Fishermen in Robertsport, Grand Cape Mount County, are seeking alternative sources of livelihood apart from fishing.

By Emmanuel Wise Jipoh 

Robertsport, Liberia, May 29, 2024—Residents of Robertsport, Grand Cape Mount County in western Liberia, predominantly fishers, are pleading to the government for alternative livelihoods to revive their only means of survival. They repeatedly suffer during the rainy season, when fish is scarce, their only source of livelihood.

They made the appeal in Robertsport at the start of a week-long Forest Conservation short-term training course for Liberian Journalists organized by the Wildlife Chimpanzee Foundation (WCF) in partnership with the Societal for Conservation and the Forestry Development Institute (FTI).

Residents explained their living conditions, difficulties, and sources of livelihood to reporters participating in the ten-day training.

According to them, they have been deprived of infrastructure developments, empowerment, and other essential services, as they largely depend on fishing in the Atlantic Ocean as their only means of survival.

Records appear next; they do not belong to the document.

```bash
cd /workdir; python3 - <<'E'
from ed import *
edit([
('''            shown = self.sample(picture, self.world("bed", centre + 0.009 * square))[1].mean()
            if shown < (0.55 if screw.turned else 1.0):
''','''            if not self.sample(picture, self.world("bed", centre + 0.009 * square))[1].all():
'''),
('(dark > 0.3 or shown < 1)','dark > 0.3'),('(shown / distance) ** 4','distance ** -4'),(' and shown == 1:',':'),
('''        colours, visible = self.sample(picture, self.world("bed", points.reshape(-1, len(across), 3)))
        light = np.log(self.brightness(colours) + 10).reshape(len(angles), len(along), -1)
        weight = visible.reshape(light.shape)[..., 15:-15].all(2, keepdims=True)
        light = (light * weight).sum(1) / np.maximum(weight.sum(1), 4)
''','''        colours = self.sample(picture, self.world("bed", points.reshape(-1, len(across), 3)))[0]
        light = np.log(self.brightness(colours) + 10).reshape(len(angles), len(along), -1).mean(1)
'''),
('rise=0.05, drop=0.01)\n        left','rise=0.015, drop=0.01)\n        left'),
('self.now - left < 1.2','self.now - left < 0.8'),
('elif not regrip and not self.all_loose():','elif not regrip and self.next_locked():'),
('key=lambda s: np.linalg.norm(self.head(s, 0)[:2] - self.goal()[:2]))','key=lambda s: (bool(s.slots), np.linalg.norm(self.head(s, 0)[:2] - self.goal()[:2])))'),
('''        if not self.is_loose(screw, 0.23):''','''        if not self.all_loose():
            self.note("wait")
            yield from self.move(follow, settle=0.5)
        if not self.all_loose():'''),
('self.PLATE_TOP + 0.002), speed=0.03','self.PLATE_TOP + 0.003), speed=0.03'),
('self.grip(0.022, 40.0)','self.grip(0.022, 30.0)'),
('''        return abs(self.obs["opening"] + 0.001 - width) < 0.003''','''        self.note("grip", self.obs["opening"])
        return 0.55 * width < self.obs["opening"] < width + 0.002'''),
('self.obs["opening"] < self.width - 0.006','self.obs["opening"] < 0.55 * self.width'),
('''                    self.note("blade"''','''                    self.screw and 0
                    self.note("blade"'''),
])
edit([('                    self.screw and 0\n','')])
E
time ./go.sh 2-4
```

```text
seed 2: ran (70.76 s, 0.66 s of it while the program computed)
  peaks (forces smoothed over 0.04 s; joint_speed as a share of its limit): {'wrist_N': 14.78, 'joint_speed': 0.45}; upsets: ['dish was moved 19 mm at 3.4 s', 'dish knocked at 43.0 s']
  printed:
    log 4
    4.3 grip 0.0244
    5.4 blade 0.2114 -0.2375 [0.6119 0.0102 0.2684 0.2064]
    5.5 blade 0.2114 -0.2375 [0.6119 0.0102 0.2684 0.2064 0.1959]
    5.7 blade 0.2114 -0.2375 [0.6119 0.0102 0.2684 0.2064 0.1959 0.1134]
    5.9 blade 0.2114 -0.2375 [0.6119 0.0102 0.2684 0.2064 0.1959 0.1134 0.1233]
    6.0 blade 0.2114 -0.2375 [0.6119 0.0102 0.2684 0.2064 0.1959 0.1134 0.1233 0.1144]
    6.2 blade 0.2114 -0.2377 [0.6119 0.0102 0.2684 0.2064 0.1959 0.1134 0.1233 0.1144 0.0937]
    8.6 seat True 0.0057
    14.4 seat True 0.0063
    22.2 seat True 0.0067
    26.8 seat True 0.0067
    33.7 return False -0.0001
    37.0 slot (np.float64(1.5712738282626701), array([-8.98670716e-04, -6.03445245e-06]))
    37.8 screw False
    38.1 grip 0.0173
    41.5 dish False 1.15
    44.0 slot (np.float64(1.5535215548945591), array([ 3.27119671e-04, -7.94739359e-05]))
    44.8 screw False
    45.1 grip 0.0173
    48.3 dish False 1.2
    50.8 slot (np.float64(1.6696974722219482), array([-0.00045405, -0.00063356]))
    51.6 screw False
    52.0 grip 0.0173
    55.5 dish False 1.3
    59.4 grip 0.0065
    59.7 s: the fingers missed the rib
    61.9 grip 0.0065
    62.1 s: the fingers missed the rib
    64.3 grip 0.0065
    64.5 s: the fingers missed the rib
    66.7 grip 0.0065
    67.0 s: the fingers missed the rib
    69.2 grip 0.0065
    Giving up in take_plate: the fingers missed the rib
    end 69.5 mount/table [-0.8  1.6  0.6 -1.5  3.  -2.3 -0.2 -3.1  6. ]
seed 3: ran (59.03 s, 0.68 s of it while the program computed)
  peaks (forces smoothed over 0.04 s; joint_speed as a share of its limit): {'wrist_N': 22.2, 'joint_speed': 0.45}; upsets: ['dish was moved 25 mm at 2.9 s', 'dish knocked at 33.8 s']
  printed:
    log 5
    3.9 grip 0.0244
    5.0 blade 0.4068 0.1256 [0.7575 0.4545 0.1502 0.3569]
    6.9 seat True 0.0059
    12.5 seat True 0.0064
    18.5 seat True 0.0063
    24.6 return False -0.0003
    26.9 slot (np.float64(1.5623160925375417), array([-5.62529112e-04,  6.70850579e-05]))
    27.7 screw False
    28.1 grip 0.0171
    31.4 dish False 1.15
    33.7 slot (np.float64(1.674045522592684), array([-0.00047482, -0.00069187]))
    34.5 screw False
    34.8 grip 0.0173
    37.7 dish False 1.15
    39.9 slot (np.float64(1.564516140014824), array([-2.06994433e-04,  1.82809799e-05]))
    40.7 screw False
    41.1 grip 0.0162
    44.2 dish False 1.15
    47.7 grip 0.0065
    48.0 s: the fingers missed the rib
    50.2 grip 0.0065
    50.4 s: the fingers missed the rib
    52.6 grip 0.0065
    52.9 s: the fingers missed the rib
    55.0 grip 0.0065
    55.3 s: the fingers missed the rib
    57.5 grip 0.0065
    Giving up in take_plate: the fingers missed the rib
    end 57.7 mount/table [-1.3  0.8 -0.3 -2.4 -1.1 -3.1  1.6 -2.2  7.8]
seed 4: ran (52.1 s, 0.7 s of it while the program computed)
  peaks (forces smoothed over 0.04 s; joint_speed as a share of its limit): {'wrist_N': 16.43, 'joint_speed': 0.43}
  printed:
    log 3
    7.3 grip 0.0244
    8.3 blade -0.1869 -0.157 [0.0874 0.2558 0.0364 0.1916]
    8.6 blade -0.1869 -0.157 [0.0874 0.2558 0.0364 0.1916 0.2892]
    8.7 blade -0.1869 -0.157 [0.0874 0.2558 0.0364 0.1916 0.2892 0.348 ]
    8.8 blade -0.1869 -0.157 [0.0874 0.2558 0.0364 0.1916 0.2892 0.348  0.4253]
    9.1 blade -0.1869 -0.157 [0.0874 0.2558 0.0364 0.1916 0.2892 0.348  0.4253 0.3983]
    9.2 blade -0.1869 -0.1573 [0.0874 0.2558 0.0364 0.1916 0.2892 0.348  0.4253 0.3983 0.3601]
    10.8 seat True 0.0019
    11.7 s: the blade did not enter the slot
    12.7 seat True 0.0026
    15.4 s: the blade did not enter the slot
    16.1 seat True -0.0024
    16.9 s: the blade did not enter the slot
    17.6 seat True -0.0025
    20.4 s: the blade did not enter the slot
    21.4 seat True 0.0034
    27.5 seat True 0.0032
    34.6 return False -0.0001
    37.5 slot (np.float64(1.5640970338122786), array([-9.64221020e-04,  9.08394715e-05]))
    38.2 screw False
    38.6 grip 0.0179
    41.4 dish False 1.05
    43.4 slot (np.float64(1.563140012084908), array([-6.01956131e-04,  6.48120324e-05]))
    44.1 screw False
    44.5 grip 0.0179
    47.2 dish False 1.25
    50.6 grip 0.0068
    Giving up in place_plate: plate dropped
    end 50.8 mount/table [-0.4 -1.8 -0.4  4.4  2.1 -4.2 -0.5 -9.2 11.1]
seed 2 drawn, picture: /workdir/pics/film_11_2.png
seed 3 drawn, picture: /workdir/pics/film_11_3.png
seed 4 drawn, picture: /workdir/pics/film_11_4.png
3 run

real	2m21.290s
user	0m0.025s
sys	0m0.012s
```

Soulemany Jalloh, a popular businessman, noted that unlike in the past when Robertsport had a hotel, where hundreds of citizens used to work to earn their daily meals, and modest income to cater to family, children, and other daily activities, lack of infrastructural developments, road connectivity have disrupted economic activities, lamenting that the situation in the past couple of years has been devastating.

He expressed frustration with the government for neglecting the county over the years. The lack of basic social amenities has negatively impacted their lives, with fishing now their only means of survival.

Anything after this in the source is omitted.